Clever Monsters
When I was a young parent and would get the 2:00 a.m. Monster Under The Bed call, I would do the obvious and ultimately useless thing of bravely checking under the bed to reassure my son that he had nothing to worry about: nothing lived there but dust bunnies and forgotten toys. But monsters are clever, and so the second time I am called into the bedroom at 2:00 a.m. and bravely look beneath the bed, I am told that the monster snuck out and into the closet when I had my back turned. And so I pull the closet doors open, and Lo! No monsters.
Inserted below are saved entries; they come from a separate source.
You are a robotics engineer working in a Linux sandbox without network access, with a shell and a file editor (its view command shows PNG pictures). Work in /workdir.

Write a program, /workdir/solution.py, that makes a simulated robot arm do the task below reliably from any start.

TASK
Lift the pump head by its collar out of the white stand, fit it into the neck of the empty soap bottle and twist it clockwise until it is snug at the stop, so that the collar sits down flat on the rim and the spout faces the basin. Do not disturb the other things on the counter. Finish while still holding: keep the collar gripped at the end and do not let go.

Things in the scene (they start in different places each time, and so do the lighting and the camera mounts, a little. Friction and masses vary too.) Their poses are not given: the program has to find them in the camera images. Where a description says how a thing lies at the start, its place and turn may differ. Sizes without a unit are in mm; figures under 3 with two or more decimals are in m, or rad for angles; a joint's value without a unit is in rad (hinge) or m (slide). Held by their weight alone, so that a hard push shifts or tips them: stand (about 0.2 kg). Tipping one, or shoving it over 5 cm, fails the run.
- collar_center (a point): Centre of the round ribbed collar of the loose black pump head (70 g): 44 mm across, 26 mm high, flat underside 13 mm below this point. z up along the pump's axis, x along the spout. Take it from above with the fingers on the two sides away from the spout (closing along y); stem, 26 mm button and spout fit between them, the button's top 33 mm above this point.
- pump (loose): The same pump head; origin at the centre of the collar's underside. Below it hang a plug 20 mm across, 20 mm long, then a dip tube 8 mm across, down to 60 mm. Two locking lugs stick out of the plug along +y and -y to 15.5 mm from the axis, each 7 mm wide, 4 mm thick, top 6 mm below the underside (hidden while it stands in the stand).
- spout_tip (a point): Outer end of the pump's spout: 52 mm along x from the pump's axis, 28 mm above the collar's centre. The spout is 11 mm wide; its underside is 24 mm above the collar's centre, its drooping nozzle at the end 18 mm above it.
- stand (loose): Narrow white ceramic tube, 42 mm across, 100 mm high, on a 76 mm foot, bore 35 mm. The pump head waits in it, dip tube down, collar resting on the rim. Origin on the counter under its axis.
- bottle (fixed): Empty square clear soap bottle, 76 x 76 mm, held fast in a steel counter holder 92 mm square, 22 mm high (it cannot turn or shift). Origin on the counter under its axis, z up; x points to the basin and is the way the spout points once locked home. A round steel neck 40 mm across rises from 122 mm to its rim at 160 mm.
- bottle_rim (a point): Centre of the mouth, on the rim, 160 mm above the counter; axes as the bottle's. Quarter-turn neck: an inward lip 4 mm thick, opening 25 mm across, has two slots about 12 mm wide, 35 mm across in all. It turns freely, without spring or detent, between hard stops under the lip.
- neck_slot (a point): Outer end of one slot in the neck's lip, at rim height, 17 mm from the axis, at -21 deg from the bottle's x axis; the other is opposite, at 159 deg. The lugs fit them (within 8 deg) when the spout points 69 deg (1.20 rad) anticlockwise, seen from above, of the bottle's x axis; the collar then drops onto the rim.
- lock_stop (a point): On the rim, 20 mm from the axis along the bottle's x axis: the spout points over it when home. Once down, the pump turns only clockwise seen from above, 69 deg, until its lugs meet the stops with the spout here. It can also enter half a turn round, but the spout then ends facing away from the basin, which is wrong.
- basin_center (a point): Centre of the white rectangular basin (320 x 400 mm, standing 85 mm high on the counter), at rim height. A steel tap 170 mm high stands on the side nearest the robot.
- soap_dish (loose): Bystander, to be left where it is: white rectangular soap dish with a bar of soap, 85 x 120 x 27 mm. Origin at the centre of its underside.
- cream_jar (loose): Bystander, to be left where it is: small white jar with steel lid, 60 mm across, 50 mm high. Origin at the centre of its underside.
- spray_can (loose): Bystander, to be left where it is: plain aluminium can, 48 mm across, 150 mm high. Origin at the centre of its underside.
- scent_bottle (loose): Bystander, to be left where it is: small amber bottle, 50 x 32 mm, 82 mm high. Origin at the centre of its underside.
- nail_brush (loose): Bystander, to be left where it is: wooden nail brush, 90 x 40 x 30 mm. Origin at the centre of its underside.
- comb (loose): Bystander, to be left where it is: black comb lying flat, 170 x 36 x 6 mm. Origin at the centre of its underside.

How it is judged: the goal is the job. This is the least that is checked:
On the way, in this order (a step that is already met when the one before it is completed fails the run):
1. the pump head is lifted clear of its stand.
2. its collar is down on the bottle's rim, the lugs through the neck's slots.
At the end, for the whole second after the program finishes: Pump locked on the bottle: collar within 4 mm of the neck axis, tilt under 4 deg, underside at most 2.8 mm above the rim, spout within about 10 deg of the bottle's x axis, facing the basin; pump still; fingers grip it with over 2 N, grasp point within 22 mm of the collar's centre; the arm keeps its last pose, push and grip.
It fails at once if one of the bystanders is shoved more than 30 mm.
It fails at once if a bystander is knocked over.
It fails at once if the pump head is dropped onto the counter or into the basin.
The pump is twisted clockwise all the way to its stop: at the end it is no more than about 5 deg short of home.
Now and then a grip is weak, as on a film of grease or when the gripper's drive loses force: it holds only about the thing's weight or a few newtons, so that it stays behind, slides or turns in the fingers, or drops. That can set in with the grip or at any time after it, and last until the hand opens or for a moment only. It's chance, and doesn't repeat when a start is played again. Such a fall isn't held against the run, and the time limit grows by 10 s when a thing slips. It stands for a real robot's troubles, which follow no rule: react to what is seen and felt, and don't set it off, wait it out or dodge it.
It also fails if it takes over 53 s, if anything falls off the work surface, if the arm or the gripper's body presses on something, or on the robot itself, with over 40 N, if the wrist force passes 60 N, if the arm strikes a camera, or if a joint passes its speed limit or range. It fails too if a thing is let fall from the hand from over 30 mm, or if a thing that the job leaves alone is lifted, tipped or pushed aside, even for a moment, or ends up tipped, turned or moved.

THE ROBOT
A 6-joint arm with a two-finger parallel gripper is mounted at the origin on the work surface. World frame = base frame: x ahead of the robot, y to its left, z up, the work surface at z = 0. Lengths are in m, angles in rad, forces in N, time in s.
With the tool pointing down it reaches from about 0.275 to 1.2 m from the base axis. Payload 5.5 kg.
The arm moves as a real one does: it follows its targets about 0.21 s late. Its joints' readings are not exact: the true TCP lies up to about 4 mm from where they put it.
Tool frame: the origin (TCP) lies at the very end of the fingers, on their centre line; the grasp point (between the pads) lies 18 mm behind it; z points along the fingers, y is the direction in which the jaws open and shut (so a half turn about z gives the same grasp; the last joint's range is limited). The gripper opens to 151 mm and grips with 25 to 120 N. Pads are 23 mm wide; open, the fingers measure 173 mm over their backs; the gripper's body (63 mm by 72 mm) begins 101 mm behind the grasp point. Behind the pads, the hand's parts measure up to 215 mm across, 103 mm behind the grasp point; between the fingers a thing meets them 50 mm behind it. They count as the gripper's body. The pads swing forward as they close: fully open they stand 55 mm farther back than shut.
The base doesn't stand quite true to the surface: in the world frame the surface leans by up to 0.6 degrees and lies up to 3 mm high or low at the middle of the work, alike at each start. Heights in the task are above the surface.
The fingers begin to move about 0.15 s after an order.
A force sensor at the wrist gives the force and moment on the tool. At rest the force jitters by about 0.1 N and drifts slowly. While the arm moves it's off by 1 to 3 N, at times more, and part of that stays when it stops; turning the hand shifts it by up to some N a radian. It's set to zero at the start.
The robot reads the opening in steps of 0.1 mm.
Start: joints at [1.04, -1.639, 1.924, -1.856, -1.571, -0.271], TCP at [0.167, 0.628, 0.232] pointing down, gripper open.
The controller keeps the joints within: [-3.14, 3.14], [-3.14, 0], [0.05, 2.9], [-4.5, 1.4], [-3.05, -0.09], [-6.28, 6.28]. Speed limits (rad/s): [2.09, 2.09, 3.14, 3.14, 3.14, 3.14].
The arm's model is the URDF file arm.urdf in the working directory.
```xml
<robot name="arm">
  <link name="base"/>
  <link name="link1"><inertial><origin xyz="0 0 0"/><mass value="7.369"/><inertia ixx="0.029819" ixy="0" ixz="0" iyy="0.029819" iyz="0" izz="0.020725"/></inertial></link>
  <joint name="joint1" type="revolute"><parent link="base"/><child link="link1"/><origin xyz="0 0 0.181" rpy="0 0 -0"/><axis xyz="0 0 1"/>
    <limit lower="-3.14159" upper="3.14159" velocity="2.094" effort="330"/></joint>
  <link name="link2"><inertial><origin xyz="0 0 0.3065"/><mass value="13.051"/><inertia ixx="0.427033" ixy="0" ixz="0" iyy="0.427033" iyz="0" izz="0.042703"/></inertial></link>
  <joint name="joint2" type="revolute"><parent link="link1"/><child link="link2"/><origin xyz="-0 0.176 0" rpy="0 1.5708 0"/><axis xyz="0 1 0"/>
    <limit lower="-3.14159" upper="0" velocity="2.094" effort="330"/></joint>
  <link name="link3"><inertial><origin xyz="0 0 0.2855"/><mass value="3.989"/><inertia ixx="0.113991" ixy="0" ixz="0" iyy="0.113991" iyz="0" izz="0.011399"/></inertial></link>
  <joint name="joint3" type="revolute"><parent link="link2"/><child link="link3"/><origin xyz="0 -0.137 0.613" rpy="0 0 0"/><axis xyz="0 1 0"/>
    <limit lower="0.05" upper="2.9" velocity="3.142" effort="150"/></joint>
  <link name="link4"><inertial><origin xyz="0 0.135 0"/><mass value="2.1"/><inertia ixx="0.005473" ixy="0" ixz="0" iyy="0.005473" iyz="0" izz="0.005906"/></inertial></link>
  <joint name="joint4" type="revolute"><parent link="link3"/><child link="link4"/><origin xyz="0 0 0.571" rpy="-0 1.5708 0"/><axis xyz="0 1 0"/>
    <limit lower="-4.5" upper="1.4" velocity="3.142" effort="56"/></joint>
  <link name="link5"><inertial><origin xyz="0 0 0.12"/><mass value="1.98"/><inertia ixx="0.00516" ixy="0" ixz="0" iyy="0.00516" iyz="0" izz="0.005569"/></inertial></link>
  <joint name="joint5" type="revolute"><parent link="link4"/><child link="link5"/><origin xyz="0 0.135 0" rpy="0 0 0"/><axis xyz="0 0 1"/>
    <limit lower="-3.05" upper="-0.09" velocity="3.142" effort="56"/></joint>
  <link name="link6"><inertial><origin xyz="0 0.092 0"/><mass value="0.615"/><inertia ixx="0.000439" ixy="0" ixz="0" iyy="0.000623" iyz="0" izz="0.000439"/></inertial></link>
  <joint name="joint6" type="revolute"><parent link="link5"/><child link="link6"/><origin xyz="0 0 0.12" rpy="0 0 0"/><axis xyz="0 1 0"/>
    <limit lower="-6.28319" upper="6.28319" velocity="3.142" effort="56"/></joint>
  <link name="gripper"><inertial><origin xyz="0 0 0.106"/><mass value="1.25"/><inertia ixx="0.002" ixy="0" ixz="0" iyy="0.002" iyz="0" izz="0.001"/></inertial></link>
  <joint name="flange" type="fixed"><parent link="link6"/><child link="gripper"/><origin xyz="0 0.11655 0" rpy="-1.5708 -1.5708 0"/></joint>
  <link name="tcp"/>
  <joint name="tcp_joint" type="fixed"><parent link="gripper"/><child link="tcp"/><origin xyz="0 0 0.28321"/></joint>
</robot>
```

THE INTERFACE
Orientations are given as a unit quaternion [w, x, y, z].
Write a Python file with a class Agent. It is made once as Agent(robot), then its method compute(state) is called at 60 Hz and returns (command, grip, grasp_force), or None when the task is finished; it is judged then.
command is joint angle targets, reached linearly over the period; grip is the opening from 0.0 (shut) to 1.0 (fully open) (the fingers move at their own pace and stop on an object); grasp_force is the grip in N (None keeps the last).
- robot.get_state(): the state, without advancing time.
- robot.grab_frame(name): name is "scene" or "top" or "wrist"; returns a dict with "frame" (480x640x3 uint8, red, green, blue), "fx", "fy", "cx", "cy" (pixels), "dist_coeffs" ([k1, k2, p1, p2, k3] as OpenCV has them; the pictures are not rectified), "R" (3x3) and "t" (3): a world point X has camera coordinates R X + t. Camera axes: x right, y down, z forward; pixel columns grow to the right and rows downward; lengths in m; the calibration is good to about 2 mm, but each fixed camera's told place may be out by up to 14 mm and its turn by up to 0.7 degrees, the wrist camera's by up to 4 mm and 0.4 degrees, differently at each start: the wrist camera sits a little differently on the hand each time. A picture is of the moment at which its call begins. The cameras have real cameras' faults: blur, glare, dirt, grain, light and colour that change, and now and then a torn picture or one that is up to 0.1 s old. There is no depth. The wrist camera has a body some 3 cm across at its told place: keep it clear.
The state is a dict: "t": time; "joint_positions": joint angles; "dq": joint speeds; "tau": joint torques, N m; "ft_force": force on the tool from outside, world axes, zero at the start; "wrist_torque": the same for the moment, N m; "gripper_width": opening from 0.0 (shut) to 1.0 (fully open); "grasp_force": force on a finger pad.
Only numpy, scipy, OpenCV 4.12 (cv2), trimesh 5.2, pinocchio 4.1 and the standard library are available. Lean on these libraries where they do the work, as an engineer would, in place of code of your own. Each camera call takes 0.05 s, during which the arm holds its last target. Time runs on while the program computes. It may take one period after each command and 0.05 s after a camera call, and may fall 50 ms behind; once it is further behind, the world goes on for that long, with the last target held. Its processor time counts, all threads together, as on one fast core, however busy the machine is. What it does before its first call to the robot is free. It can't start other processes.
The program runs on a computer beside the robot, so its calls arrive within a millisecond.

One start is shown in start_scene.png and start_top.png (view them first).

Except monsters are cleverer still. By the third 2:00 a.m. trip I am told that the monsters have a special power: they are invisible to grownups. It is about this time that my young parenting patience runs out and I growl, “There are no monsters anywhere in your bedroom, all right? I’m very tired. Go to sleep.”
I am older now, but the monsters are still around. Clever as always, they have changed their shape to suit the child. Last night my thirteen year-old son’s cry pulled me from a very pleasant dream. I staggered into his room and found him sitting up in bed.
“Dad, I heard a burglar in the house.”
The troubles of the world are not yet relevant to the half-dreaming mind, and so I had the wisdom on this night not to even listen for the burglar I knew did not exist. “Sawyer,” said the part of me that knew what it could not see, “answer me honestly now. Ready? Are you ready?”
“I’m ready.”
“Okay. Quickly now: are you safe?”
He blinked at me in the darkness. “Yes.”
“Good.” I eased him back onto his pillow. “That’s the only answer you’ll ever really get, you know.”
Out in the hall my mind was waking up. How unfortunate. Now, it might resist returning to sleep. Now, it might even find itself listening for burglars.